OpenAI is building its own AI inference chips in partnership with Broadcom—a major signal that relying on Nvidia isn't enough anymore. This isn't about training; it's about running models faster and cheaper at scale. Discussion on HN.
IBM announced a breakthrough in transistor density that could push performance and efficiency forward. This matters for anyone running large models locally or in the cloud—better chips mean faster inference and lower power costs.
Google just gave Gemini the ability to see and interact with your screen—similar to Claude's computer use feature. This opens up automation possibilities: take screenshots, click buttons, fill forms. It's in Gemini 3.5 Flash, so it's fast enough for real workflows. HN discussion.
OpenAI published new research on agentic AI—systems that can plan, execute, and iterate without constant human input. The paper shows real productivity gains in customer support, coding, and research workflows. If you're building with agents, this is worth reading for framing what's actually possible.
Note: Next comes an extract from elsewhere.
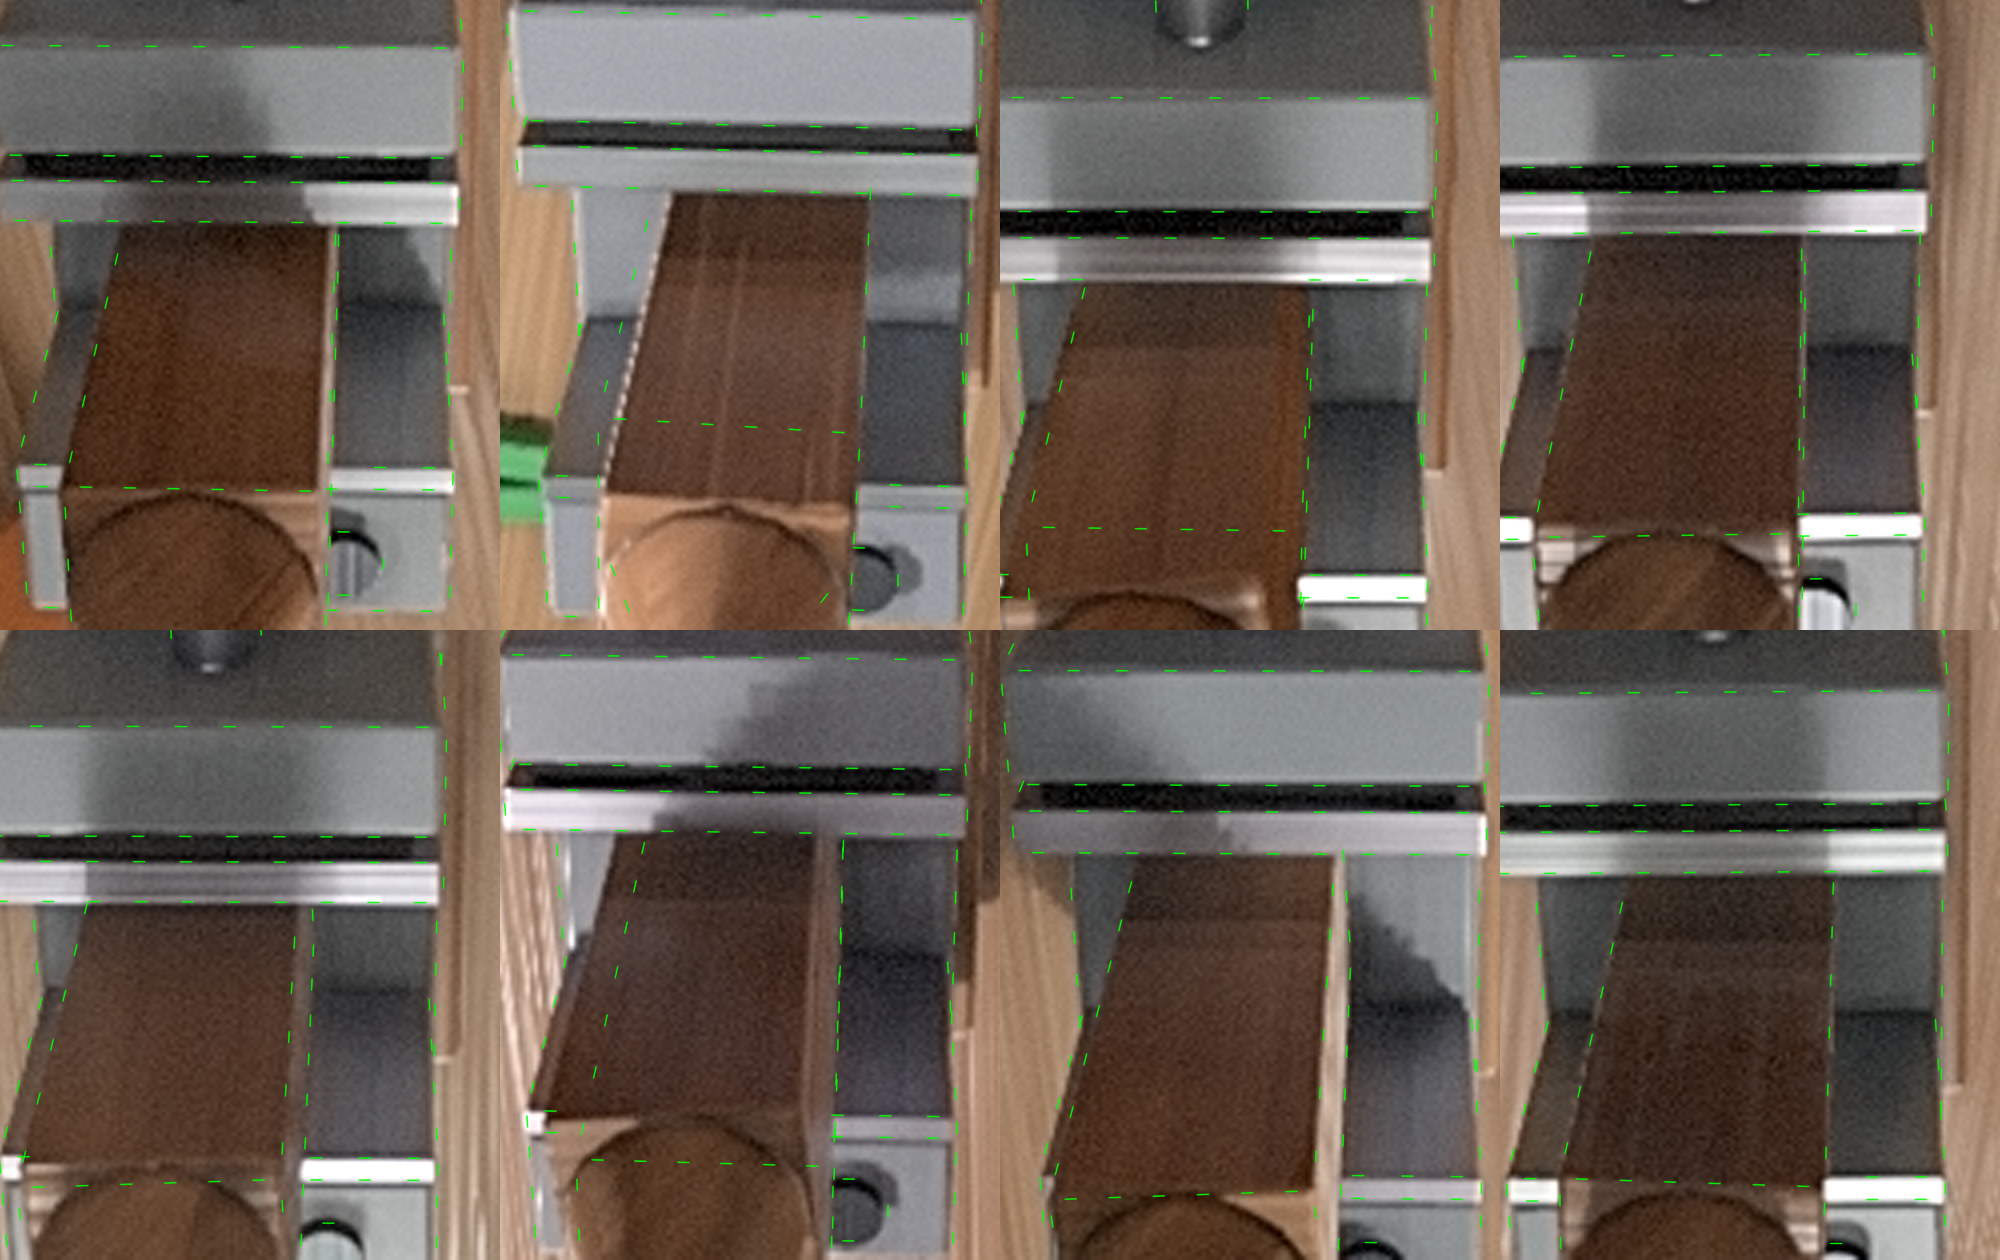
Anthropic accused Alibaba of extracting Claude's capabilities without authorization—adding fuel to ongoing tensions between U.S. AI labs and foreign competitors. HN thread has more context on the broader export control landscape.
The NSA apparently had access to Anthropic's security research tools, but that relationship soured. This signals how fragile government-industry AI partnerships can be. HN discussion.
Tired of writing custom code for every API? RubyLLM gives you a unified interface to OpenAI, Anthropic, Google, Mistral, and others. Write once, swap providers with a config change. If you're building Rails apps with AI, this could save you hours. HN thread.
Haystack is a solid open-source framework for building retrieval-augmented generation (RAG) and agentic systems. If you're past the prototype stage and need something production-ready, it's worth evaluating alongside LangChain and LlamaIndex.
This piece argues that proprietary AI from OpenAI, Anthropic, and Google creates a two-tier world—access for the wealthy, exclusion for everyone else. Open models like Llama and Mistral are the only path to democratization. Worth reading if you care about AI equity. HN discussion.
OpenAI, DeepMind, and Anthropic are all building philosophy teams. Not because they've gone soft—they're grappling with real questions about agency, alignment, and what it means when AI systems can make decisions. It's a signal that the industry knows it's past the point of pure engineering.
A practical breakdown of how code formatting affects token usage—and thus cost—when feeding code to LLMs. Simple stuff like variable naming and spacing can change your bill. Useful if you're optimizing prompts for production.